Haunting Stuff

"Helena" from the artist Oberlin

“Helena” is the center-most track of the 11 that comprise *Übersee*, a new album by Oberlin, the name under which Alexander Holtz records. The full album is on [Bandcamp](https://oberlin.bandcamp.com/album/bersee). This piece was uploaded to SoundCloud as an example. Its six minutes are like a premonition transformed into sound. It’s haunting stuff, all tunnel wind and interference hum, beats no louder than a pin prick, and no less sharp.

Track originally posted at [soundcloud.com/moi-qui](https://soundcloud.com/moi-qui/helena-album-see-info).

Afrorack’s Crossed Rhythms

Recorded live

This is [another](https://disquiet.com/2020/08/02/current-listens-ugandan-synths-eno-anderson-chat/) great set from the Uganda-based synth musician Afrorack, aka Brian Bamanya. It has a more limited sonic palette and more intricately rhythmic intent that the live performance I mentioned [earlier this month](https://disquiet.com/2020/08/02/current-listens-ugandan-synths-eno-anderson-chat/), and those two aspects serve each other well.
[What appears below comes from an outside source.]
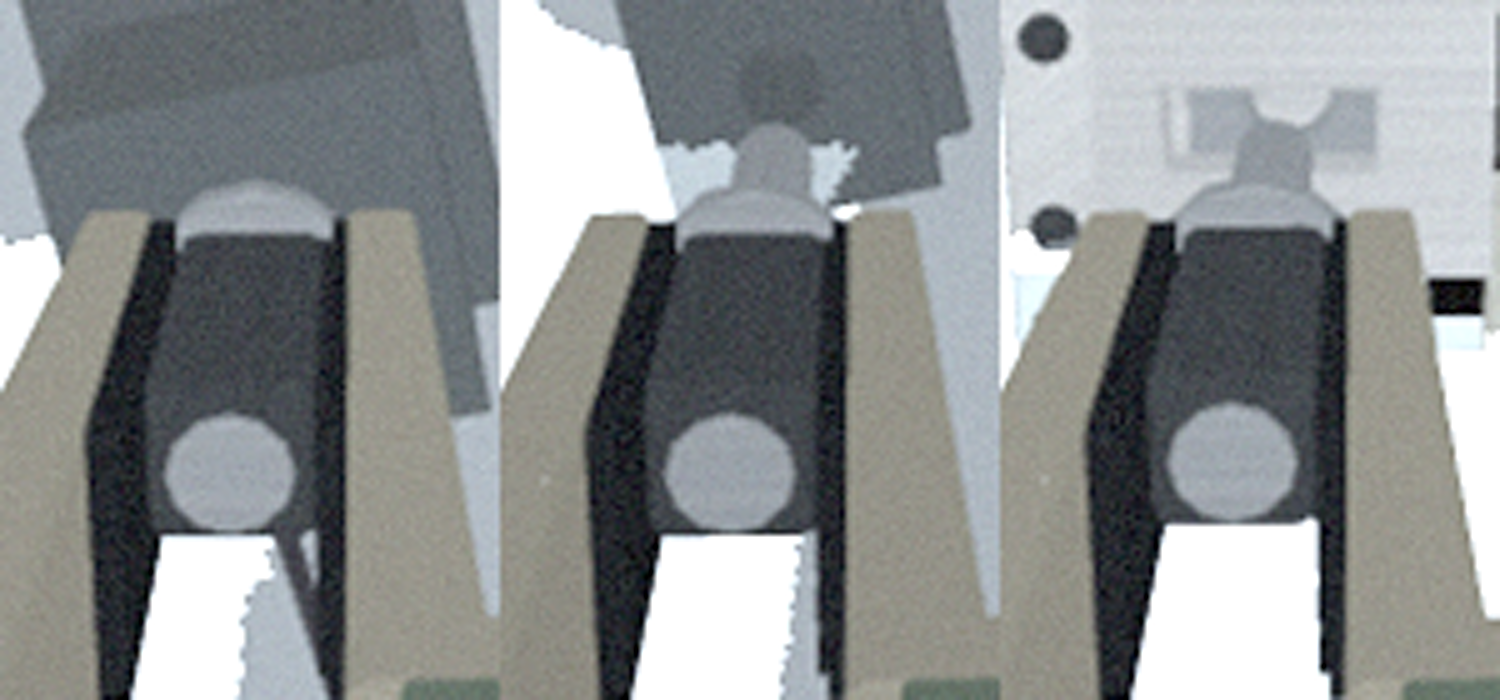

The frequently crossing patterns sound like steel percussion, and the slight tweaks of pitch bring to mind hand drums. Those subtle contrasts set the stage for how the individual pieces rotate through the set. Check out the 9:30 mark as an off beat is introduced and then slowly takes over. I listened to all 30 minutes of this several times in a row this afternoon.

Video originally posted at [youtube.com](https://www.youtube.com/watch?v=pCGZJK0OMDo). More from Afrorack/Bamanya at [bamanyabrian.com](https://bamanyabrian.com/).

Current Listens: Church Bells + Air Horns

Heavy rotation, lightly annotated

This is my weekly(ish) answer to the question “What have you been listening to lately?” It’s lightly annotated because I don’t like re-posting material without providing some context. In the interest of conversation, let me know what you’re listening to in the comments below. Just please don’t promote your own work (or that of your label/client). This isn’t the right venue. (Just use email.)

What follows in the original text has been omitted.